I have a problem regarding the behaviour of the pthread function pthread_rwlock_wrlock. The specification linked above states that when one thread has locked the lock for writing and the same thread locks it again, it results in undefined behaviour (I could actually observe this in that on x86 Linux calling this function is a noop and on PowerPC Linux it stalls the thread).
The behaviour I need would be a read write lock that has the following characteristics:
- read-locking by a thread succeeds if:
- the lock is not held by any thread
- the lock is only read-locked by zero or more threads (including the calling thread) and possibly read- or write locked by the calling thread
- write-locking succeeds when:
- the lock is not held by any other thread
- only the current thread is holding the lock (for reading or writing)
With a pthread_mutex_t
, the recursiveness of the lock can be controlled via an initialization flag, but this is not possible for pthread_rwlock_t
.
What are my options? I've never actually had to implement this kind of concurrency primitive in C, and I think I'm missing some obvious solution here.

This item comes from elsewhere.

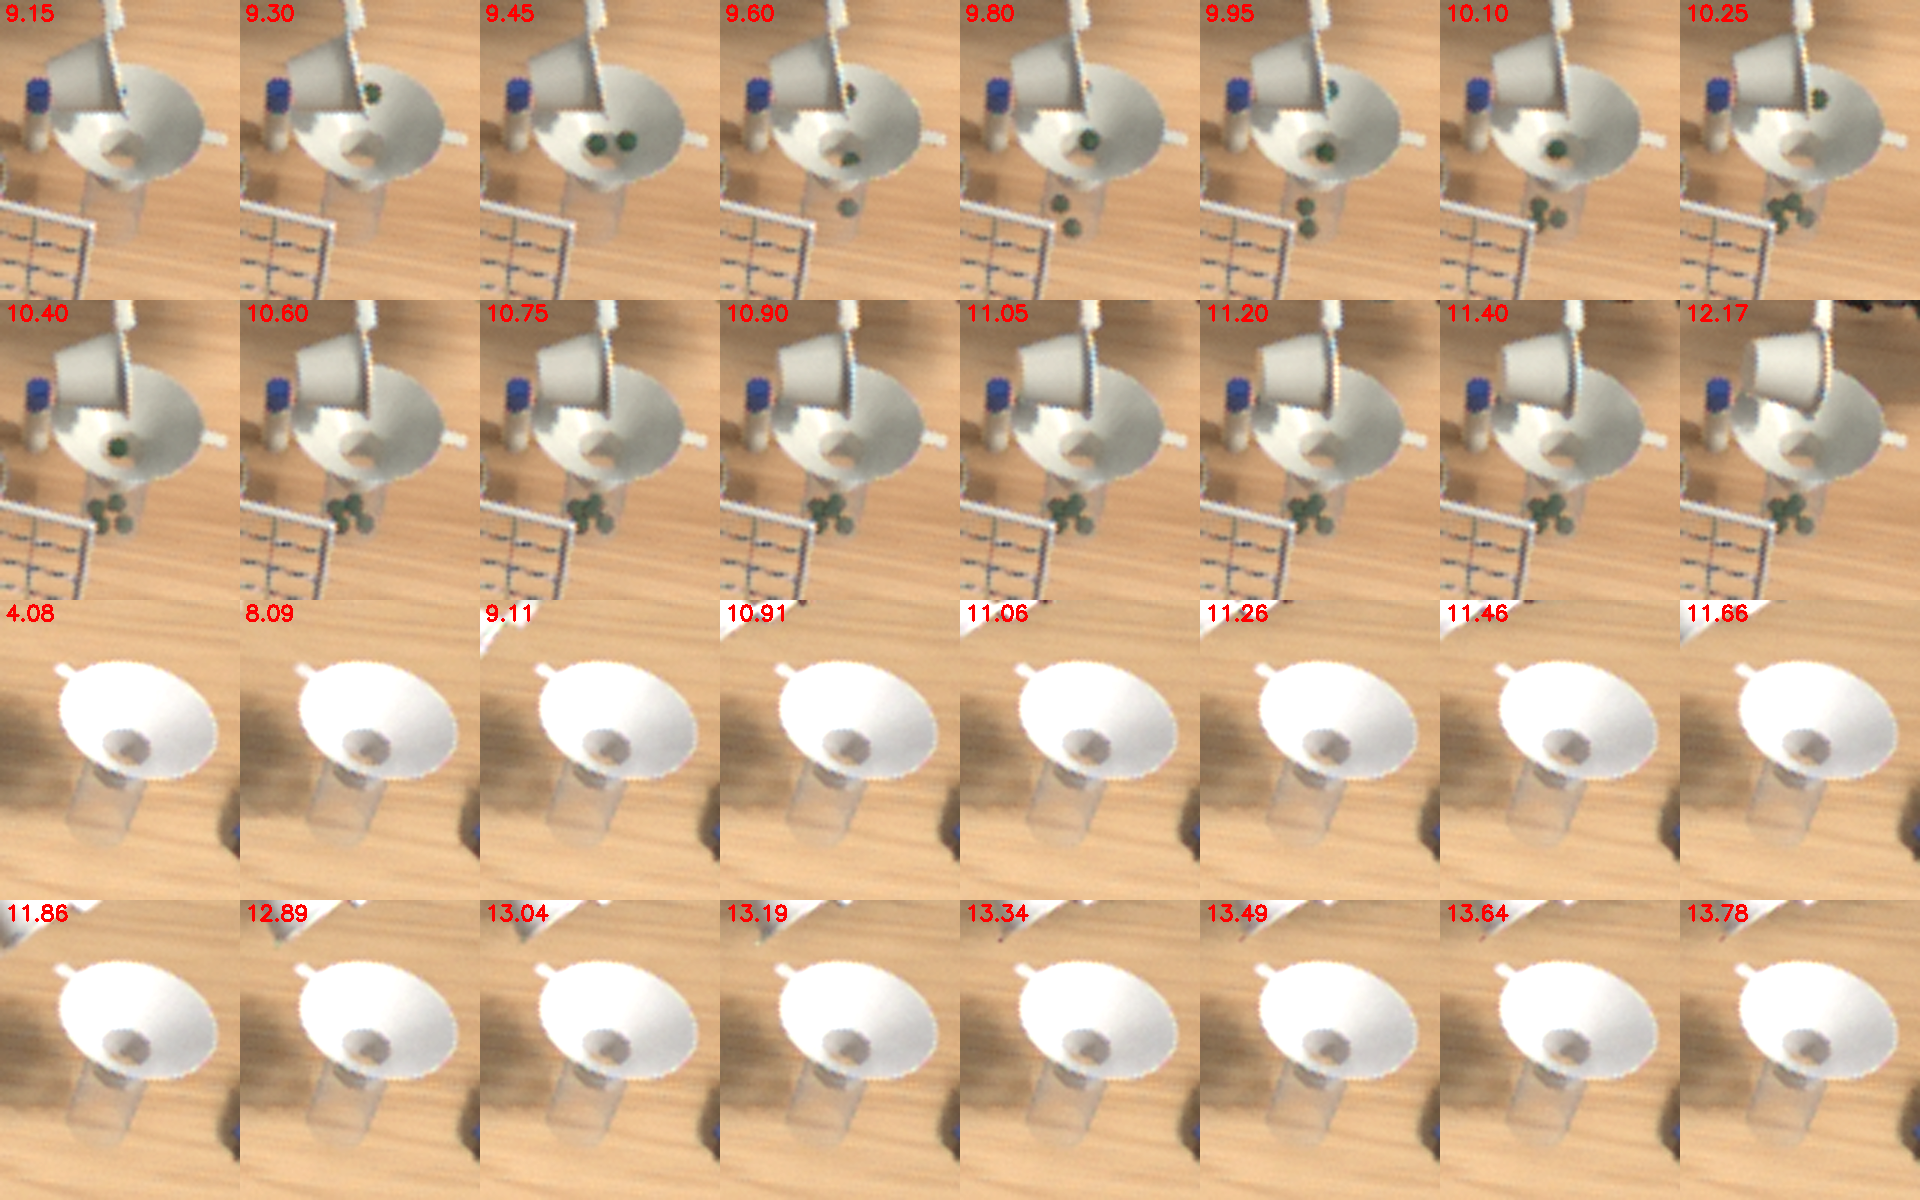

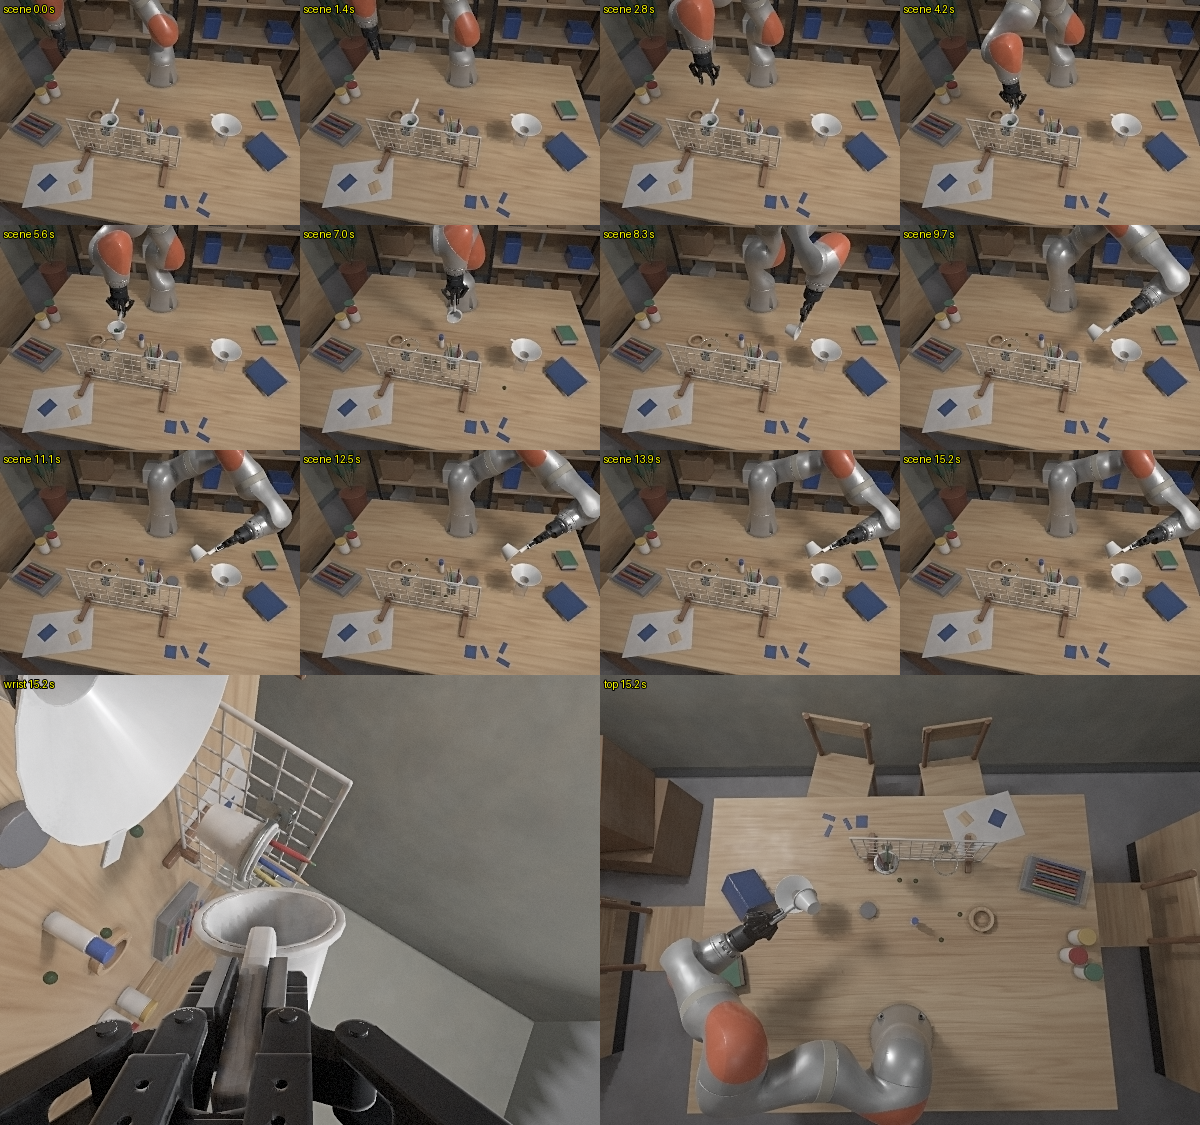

To be honest, recursive locking does have some uses but generally it's a hack. I can't seem to find the article right now, but Butenhof has a nice rant on this.
Back to the question. You could keep a thread-specific flag that signals: "I have the lock". Set it right after locking and unset it before unlocking. Since this is the only thread accessing it, you should be safe. So when trying to lock you simply need to check: "Hey, is this thing locked already?".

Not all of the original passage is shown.